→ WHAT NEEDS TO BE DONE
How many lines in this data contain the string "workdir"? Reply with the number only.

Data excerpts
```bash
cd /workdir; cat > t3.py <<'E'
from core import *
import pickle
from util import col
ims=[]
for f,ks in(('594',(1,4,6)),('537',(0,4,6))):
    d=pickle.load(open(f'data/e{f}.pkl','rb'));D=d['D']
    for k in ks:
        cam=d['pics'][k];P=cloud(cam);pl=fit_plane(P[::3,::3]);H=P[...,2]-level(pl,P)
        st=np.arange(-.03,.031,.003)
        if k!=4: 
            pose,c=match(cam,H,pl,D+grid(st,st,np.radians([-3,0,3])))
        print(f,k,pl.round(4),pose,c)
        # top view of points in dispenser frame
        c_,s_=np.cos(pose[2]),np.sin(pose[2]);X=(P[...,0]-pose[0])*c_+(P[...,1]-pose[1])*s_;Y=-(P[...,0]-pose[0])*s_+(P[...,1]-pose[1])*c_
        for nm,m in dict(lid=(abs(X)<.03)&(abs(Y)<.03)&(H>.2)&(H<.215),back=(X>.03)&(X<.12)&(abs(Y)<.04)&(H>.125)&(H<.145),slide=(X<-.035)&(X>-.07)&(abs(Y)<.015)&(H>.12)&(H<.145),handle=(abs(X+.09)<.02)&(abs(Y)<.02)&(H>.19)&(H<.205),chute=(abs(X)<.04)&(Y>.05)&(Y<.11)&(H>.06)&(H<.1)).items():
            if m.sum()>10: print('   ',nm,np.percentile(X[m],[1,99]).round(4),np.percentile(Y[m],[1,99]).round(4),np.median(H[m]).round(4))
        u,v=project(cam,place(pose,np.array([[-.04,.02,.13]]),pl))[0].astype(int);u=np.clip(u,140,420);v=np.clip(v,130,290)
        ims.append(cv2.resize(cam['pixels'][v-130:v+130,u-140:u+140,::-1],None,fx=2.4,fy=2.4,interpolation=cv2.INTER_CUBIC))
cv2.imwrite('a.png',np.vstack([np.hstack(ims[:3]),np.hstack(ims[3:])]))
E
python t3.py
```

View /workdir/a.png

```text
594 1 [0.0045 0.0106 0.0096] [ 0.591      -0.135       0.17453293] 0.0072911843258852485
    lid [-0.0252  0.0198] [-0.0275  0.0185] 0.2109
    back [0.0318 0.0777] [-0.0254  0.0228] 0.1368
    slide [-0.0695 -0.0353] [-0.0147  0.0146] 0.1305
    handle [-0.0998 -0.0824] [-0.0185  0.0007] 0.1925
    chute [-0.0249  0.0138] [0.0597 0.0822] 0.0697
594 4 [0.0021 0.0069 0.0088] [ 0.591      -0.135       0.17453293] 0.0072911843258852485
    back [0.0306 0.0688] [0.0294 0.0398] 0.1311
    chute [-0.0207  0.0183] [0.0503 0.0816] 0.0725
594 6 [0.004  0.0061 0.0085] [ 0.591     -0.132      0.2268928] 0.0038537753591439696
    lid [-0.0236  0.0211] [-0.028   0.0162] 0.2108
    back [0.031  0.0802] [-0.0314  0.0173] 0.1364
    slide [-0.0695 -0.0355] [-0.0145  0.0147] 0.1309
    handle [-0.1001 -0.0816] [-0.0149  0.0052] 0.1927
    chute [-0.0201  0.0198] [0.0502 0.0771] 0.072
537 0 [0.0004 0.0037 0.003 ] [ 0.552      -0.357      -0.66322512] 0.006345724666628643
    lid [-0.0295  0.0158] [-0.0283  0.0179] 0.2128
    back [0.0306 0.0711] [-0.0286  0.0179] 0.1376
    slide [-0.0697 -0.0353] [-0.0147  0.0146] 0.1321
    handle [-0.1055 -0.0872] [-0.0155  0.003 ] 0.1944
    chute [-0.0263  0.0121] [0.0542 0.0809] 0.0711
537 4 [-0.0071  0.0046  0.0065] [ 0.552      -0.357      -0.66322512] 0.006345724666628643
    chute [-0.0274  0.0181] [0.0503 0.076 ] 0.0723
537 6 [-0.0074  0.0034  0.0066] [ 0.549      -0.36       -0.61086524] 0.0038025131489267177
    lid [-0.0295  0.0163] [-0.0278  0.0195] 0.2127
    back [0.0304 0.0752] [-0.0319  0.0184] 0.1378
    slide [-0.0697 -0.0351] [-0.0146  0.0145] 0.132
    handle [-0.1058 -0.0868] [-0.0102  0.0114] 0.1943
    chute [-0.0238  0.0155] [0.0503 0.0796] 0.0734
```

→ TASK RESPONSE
2